— Во-первых, мне неоткуда взять деньги на лечение. Нет, не думай, сестрица сама навязывала, просила, но я отказалась. Пока папа здесь и я с ним, я за него отвечаю, значит, и плачу, тут у нас с Олей старые и, быть может, глупые счеты. Во-вторых, это камни папины, всю жизнь он за них цеплялся, как всю жизнь цеплялся за несуществующую Пылаиху. Разве ты не понял? Он помешан на прошлом.
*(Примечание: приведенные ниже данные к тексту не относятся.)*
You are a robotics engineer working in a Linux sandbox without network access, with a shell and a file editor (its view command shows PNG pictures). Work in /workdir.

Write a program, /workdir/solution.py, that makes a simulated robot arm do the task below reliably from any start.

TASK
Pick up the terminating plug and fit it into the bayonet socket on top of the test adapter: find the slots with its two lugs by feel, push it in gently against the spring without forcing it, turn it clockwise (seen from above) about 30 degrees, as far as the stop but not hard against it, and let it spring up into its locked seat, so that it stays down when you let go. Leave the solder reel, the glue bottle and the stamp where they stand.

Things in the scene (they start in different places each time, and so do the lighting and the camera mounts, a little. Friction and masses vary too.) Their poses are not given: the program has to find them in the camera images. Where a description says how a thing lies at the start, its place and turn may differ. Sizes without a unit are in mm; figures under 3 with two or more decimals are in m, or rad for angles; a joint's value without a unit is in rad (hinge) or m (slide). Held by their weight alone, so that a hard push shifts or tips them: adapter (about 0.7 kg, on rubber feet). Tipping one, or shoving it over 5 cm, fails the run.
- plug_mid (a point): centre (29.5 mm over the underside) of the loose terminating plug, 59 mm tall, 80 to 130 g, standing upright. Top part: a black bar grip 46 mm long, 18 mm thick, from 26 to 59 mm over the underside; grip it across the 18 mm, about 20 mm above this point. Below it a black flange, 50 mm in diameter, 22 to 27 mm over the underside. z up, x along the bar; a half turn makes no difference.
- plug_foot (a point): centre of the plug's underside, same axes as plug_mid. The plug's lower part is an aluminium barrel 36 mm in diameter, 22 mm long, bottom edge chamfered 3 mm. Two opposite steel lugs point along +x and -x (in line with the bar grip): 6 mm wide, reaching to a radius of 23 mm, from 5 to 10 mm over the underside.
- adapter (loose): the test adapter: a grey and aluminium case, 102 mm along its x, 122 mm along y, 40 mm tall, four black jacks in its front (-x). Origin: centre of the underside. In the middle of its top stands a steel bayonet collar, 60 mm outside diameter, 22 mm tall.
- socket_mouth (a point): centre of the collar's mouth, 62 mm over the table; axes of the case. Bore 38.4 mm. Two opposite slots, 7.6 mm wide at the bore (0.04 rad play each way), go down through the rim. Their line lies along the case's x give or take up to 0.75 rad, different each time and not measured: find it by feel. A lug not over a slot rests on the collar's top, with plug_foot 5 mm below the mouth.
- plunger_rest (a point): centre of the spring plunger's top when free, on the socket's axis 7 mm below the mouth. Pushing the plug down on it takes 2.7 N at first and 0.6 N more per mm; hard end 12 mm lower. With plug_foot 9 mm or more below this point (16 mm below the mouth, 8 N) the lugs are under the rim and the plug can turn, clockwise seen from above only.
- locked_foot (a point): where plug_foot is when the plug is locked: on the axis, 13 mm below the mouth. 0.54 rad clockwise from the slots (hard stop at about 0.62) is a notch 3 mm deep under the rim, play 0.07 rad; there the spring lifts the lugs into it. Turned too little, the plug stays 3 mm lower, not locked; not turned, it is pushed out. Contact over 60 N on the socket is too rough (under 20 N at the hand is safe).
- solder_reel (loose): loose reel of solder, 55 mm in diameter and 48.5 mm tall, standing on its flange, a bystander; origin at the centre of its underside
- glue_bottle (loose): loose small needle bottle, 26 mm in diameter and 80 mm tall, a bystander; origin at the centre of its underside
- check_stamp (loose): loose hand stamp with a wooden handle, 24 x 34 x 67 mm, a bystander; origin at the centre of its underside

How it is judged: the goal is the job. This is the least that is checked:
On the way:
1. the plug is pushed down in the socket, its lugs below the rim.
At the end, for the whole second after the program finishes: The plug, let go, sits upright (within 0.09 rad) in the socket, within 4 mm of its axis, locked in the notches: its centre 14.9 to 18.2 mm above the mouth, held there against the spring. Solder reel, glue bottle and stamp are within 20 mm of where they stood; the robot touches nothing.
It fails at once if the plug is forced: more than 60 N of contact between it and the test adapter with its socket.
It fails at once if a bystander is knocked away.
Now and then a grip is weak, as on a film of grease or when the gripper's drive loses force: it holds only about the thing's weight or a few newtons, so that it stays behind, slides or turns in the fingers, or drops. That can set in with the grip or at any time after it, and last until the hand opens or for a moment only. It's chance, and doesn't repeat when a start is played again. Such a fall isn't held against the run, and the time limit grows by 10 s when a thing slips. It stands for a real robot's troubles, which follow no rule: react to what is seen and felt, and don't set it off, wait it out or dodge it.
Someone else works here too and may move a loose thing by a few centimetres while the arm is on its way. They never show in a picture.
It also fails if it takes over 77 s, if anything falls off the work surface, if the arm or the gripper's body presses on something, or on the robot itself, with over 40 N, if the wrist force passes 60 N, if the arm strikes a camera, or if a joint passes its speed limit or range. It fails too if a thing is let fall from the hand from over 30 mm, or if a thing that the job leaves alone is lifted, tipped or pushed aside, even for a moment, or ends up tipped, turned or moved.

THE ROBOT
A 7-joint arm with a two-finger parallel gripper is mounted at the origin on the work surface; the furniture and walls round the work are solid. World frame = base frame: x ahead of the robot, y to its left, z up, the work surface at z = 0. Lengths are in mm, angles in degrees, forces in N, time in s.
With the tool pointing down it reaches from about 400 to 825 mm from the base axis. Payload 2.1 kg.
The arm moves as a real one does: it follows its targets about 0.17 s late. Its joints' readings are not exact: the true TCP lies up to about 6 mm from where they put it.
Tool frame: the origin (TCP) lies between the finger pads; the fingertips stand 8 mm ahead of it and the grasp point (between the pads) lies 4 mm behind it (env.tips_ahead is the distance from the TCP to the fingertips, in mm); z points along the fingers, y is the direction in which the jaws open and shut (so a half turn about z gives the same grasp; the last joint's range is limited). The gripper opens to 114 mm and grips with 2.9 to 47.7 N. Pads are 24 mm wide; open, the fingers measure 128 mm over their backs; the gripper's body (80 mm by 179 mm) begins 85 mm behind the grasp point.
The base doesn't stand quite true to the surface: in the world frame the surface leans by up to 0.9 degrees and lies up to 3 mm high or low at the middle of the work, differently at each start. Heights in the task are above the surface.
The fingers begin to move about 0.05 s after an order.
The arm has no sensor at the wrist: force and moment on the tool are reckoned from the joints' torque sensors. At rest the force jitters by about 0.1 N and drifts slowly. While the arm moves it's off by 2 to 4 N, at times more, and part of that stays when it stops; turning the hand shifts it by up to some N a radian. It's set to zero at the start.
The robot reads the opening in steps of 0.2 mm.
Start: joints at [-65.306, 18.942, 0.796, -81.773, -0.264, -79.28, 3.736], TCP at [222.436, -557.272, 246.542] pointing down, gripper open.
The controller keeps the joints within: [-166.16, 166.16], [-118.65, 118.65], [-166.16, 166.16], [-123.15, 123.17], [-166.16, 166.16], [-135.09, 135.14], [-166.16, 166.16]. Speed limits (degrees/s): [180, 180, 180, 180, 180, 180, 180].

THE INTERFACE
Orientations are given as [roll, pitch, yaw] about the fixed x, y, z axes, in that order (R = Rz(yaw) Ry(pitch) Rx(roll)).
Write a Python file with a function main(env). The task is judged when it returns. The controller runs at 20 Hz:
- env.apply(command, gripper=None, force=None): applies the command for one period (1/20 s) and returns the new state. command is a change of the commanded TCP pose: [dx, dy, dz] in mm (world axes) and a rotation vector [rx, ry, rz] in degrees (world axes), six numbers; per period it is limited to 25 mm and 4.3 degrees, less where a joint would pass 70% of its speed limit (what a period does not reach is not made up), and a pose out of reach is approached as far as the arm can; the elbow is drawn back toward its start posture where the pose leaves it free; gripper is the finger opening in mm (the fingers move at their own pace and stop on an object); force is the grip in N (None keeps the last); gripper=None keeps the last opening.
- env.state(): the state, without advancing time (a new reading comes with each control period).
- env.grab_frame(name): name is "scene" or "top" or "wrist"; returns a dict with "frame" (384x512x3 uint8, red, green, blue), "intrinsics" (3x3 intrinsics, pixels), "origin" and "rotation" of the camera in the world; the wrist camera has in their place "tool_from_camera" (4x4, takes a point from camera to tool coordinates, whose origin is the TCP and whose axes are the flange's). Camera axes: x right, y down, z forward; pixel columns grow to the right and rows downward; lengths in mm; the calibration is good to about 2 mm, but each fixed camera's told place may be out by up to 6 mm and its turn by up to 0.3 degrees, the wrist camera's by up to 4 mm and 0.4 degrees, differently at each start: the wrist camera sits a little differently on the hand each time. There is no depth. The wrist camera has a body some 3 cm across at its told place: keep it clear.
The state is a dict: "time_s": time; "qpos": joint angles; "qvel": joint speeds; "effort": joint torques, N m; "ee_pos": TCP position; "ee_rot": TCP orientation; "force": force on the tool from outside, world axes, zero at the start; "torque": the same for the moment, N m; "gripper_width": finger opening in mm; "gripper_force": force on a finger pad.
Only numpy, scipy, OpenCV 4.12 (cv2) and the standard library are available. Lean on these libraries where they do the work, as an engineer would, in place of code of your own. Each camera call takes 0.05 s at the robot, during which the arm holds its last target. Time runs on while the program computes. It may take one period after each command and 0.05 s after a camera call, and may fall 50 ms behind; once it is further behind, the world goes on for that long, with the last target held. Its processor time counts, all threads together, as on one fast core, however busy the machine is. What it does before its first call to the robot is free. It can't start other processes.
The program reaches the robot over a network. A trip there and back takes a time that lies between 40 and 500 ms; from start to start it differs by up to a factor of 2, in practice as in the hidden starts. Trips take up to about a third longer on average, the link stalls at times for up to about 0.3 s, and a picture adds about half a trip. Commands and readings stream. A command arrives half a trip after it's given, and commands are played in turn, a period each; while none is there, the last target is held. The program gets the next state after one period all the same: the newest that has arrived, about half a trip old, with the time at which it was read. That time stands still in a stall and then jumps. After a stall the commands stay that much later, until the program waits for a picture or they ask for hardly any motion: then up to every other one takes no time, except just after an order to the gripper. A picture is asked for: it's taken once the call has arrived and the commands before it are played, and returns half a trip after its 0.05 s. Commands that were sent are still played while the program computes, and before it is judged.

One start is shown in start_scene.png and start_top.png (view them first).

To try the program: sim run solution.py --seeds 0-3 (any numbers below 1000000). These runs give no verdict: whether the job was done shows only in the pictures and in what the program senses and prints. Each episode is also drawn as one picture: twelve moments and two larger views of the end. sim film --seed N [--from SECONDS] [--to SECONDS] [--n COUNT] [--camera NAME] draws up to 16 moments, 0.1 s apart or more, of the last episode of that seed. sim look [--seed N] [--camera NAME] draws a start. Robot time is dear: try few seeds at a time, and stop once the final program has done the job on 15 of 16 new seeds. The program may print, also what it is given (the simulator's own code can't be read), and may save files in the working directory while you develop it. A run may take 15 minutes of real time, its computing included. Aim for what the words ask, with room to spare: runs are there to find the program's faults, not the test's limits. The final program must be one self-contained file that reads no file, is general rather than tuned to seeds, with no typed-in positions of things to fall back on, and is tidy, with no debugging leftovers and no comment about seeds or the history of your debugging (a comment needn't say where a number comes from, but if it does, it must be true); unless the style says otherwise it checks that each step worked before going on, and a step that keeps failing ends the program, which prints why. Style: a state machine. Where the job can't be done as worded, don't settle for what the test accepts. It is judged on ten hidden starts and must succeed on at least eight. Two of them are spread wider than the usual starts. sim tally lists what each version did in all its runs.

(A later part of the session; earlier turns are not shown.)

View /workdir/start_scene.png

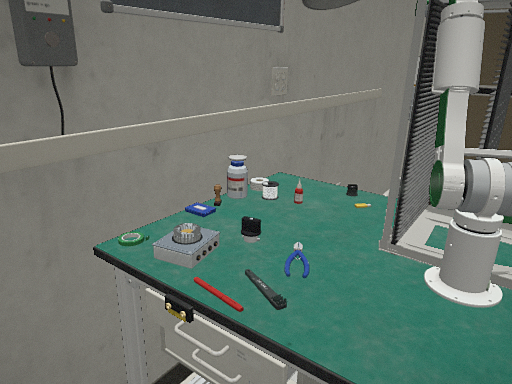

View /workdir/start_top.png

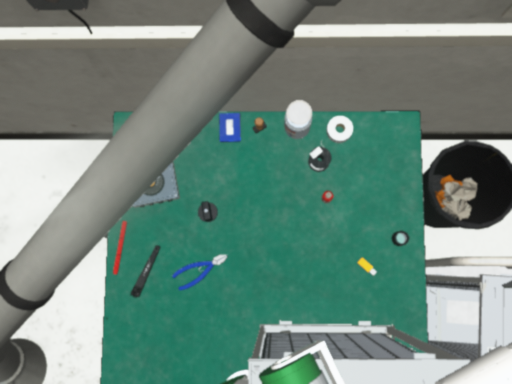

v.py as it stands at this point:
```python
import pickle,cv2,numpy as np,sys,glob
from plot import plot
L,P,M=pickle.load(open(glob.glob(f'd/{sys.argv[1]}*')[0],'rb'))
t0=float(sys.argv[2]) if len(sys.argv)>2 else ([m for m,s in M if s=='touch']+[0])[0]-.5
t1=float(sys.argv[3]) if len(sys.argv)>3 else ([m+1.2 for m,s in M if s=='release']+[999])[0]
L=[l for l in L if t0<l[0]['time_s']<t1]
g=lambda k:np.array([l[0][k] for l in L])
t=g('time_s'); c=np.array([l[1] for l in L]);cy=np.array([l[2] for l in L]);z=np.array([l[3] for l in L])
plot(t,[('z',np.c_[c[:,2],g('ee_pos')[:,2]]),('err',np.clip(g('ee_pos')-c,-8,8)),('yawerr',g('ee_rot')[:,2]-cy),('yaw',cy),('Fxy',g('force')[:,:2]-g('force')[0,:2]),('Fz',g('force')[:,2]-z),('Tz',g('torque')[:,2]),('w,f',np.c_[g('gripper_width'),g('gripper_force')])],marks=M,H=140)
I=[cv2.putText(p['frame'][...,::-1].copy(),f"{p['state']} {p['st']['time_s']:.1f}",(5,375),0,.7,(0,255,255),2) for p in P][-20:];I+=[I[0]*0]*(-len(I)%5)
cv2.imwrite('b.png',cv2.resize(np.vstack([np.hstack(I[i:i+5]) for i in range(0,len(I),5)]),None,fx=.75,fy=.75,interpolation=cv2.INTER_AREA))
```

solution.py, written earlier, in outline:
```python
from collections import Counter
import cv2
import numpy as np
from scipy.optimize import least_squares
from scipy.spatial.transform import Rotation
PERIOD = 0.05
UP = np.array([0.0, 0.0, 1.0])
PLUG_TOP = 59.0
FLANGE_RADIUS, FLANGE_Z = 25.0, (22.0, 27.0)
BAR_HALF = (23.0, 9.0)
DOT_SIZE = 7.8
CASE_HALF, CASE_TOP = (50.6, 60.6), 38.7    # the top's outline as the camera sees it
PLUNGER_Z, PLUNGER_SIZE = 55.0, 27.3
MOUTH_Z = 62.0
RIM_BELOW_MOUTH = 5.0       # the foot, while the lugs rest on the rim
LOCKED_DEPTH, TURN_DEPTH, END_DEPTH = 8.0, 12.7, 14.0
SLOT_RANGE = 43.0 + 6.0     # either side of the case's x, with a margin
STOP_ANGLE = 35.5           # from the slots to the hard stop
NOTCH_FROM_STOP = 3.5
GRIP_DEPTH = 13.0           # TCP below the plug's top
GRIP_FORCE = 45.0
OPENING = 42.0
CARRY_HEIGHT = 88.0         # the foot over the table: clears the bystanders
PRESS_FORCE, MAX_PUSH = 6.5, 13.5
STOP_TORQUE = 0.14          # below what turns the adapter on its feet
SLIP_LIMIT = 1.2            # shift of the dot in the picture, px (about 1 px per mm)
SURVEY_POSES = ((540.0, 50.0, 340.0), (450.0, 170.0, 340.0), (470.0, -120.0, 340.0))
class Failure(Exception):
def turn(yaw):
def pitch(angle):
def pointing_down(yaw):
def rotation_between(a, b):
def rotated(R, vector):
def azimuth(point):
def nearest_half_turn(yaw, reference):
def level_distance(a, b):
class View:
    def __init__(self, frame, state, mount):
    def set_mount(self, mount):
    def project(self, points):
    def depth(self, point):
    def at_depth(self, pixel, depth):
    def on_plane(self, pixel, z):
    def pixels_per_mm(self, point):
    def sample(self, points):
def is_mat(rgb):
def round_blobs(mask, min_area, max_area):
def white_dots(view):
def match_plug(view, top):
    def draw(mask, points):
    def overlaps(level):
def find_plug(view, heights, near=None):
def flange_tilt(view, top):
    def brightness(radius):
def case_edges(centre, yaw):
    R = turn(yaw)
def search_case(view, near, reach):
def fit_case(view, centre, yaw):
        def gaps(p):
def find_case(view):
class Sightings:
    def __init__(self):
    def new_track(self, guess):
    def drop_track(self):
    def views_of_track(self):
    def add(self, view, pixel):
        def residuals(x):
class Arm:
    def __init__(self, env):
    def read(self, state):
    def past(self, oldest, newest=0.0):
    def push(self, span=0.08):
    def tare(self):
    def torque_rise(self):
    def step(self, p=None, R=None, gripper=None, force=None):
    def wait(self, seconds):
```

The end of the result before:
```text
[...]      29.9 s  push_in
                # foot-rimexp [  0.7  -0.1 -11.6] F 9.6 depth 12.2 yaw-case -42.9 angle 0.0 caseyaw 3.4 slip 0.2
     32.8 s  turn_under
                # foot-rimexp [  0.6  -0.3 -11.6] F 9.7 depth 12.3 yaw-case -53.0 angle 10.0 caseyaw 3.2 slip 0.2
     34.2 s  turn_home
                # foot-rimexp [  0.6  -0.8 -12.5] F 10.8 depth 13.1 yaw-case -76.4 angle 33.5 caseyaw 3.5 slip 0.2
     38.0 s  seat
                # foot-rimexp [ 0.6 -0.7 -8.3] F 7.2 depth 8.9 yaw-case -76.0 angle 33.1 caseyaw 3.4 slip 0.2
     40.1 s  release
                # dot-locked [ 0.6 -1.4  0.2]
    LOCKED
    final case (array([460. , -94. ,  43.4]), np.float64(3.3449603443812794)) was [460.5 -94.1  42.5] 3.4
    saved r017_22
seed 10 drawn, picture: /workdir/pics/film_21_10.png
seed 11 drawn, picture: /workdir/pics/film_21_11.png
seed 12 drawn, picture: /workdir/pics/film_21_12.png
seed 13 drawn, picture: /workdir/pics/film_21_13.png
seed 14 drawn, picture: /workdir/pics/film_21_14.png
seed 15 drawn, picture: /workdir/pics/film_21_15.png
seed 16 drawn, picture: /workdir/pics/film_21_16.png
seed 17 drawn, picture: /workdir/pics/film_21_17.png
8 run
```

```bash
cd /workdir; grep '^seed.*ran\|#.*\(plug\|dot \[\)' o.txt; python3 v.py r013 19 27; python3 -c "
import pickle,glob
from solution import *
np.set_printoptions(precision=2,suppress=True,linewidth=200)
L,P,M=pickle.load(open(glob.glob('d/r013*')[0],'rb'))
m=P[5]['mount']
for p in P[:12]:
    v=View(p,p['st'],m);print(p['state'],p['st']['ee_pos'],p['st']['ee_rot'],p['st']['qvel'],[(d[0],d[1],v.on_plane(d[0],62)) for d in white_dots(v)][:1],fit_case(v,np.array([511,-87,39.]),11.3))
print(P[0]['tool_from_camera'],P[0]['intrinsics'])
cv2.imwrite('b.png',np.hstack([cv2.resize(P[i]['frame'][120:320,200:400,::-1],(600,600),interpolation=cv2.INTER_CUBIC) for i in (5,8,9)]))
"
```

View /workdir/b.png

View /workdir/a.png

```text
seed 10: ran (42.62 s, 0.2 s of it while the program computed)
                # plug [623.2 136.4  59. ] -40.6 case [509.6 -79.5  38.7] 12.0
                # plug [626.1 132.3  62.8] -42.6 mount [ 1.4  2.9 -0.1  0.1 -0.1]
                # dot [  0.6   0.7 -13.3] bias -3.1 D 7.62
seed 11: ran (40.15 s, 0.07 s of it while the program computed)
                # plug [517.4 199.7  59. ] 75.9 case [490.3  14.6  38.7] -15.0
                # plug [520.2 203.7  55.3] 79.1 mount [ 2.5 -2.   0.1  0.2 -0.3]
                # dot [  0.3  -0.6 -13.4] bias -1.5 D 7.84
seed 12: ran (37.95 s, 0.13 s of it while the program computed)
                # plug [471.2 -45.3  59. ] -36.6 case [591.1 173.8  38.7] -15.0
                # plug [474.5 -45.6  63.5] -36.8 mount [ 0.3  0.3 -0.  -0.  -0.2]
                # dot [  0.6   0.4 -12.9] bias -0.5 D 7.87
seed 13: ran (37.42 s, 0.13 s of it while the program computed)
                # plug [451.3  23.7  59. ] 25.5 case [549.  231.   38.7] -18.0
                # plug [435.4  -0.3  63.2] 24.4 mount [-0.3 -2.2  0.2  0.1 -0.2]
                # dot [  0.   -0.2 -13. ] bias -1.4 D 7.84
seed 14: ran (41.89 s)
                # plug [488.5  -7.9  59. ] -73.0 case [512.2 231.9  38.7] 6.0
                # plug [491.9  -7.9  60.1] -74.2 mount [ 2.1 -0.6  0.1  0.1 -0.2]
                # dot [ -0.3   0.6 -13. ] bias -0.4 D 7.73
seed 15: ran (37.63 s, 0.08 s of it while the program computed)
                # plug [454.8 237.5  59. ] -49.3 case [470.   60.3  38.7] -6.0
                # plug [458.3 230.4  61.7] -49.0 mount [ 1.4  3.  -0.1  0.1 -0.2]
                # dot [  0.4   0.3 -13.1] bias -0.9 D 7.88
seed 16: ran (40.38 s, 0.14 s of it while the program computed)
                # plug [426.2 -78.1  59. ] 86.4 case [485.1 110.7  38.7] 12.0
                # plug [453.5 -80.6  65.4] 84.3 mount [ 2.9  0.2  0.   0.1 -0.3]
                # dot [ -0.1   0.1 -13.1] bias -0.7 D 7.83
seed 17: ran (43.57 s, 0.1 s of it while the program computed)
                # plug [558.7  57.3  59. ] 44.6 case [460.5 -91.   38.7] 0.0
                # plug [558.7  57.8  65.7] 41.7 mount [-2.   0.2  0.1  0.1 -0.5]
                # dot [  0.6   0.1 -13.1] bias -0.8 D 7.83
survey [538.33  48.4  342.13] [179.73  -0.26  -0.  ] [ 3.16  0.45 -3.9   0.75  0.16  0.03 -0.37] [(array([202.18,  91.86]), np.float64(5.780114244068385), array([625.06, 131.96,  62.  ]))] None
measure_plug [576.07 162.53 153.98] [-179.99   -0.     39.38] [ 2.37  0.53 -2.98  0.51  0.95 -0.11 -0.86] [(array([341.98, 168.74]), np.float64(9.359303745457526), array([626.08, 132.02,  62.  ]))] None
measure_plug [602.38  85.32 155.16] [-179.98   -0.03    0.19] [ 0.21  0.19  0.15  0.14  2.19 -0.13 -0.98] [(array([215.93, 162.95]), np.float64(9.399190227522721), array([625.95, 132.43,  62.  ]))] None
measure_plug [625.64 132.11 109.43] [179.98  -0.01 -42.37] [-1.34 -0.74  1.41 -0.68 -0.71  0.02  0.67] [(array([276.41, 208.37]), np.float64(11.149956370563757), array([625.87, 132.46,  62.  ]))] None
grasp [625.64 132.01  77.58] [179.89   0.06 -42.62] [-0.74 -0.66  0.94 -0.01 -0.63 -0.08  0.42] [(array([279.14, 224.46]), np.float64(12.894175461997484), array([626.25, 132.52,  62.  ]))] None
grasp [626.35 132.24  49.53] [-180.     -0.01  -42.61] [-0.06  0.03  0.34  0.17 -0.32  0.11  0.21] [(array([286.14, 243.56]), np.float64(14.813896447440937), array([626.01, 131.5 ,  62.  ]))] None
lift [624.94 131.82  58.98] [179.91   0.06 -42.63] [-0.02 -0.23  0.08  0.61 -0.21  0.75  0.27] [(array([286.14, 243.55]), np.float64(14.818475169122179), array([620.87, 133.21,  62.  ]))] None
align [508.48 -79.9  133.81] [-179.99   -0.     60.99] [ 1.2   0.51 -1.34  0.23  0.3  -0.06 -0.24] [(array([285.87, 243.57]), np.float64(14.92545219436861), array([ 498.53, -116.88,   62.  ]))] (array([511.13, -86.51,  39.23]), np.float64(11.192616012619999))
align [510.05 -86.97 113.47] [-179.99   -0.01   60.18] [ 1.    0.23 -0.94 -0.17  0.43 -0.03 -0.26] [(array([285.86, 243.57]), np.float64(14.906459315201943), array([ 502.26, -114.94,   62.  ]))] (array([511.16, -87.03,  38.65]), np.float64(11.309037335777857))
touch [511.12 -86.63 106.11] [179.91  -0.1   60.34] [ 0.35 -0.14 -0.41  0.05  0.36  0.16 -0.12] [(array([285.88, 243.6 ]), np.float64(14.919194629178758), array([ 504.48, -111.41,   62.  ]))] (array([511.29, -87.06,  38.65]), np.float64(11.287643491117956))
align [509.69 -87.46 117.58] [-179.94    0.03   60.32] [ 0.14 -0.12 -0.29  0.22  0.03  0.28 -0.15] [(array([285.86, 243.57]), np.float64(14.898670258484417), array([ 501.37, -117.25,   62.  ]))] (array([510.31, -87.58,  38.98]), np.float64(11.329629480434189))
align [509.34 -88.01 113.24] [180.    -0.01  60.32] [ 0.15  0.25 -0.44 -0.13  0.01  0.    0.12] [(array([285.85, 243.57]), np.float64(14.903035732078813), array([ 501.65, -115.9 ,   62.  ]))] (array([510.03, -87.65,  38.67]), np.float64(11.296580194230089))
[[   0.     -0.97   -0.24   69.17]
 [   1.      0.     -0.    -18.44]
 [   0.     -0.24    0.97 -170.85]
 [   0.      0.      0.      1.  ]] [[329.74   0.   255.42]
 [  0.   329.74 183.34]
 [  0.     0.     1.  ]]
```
О, ты его спроси, он тебе ответит, как все они говорят: мы ни о чем не жалеем, это было не наше, принадлежало народу, все давно прошло. Ах, майн либер Августин, словом. Но он этим жил и пока живет. Он не узнает. Я же жить тем, чего не видала и не знаю, не хочу и не буду. Понял?
— Да…
— Наш век — торгаш, знаешь, в сей век железный без денег и свободы нет! Ясно я выражаюсь?
— Куда как…
— То-то. Воля, все эти побрякушки — туфта. Кроме того, ты же поедешь в Пылаиху, добудешь клад, и опять заживем на чужие, а? Мы доживаем чужие, чужое, а жить надо на свое, свои. Так что дуй в скупку, сколько дадут — бери не задумываясь. Да и времени нет — платить надо скоро. Может, что и на конфетки останется. Должно остаться.
— Ты серьезно?
— Очень, ты не понял?
— Понял, но жалко.
— Жалко знаешь где? В пчелкином афедроне, как выразился бы Александр Сергеевич Пушкин, вперед! — Она даже подтолкнула его и вложила ожерелье в руку, с силой впечатала.
— Танька, прекрати, да найдем мы денег. — Воля предпринял последнюю попытку.
— Нет! — сказала она строго, и Чигринцев вдруг ощутил волю, столь, казалось, Татьяне несвойственную.
Она поднялась, картинно блеснула глазами, ушла в комнату и вернулась вскоре переодетая, обычная, в джинсах и легкой маечке с жизнеутверждающим американским призывом: «Не волнуйся, будь счастлив — хунта побеждает!» Встала к плите, сготовила на скорую руку поесть, с аппетитом накинулась на мощную шпикачку. Чигринцев последовал ее примеру.
— Ну что — поедешь? — спросила, хитро подмигнув.
— Куда деваться, уговорила, боюсь только, сегодня поздно, полвторого.
— Как раз обеденный перерыв кончается, но я не о том, я — о Пылаихе.
— А-а… — Он многозначительно повел головой. — В гости к Вурдалаку Ивановичу? А ты веришь?
— Ни во что я не верю, а вдруг? Папа — тот верит, я знаю. Не столько даже верит, сколько всю жизнь хотел верить.
— Почему же сам не искал? Или правда его ведьма на помеле отвадила?
— Ведьма не ведьма, но я от мамы еще эту историю слышала. Нет, думаю, он боялся не найти.
— Брось, Татьяна, какая-то романтика. Человек, столько переживший, и, прости, в такие годы…
— Вот именно что вы его не знаете, а он всякий бывает. — Татьяна отодвинула пустую тарелку. — Ну а теперь давай за дело! Позвони мне вечером, как там, ладно?
— Конечно!
— И завтра я еще имею на тебя виды. Если продашь, поедем совать взятку, а потом вали на все четыре стороны, но лучше всего — в Пылаиху, в деревню: свободною душой закон благословить, роптанью не внимать толпы непосвященной! — Она выпроводила его за дверь, чмокнула по-родственному в щечку на прощанье, как благословила.
Колье продалось легко, но и не без приключений. Чигринцев подъехал к «Жемчугу» на Олимпийском проспекте наудачу, более чем уверенный, что за день такую редкую вещь не спулить, зная к тому же понаслышке о бесконечных очередях в скупке. Действительно, хвост был бесконечный — последний желающий числился под номером 938. Чигринцев решил сперва хоть оценить изделие — оценщиков было двое, и к ним, странным делом, стояло всего двое же посетителей.
Все же и здесь пришлось постоять: длинный парень в сером квадратном пиджаке в черную толстую клетку, бородатенький, но никак не бородатый, с несуразным пухом на подбородке, нырнув в большую комнату, не выходил оттуда больше получаса. Второй эксперт, верно, не спешил, как вообще не принято спешить в подобных заведениях.
Наконец зажглась лампочка над словом «Оценка». Чигринцев шагнул во вместительный официальный зал, где, огражденные общим широким столом, вдоль стен в волшебной тишине восседали скупщики и оценщики. У входа на стуле со скучающим лицом сидел дюжий омоновец при кобуре и с резиновой дубинкой.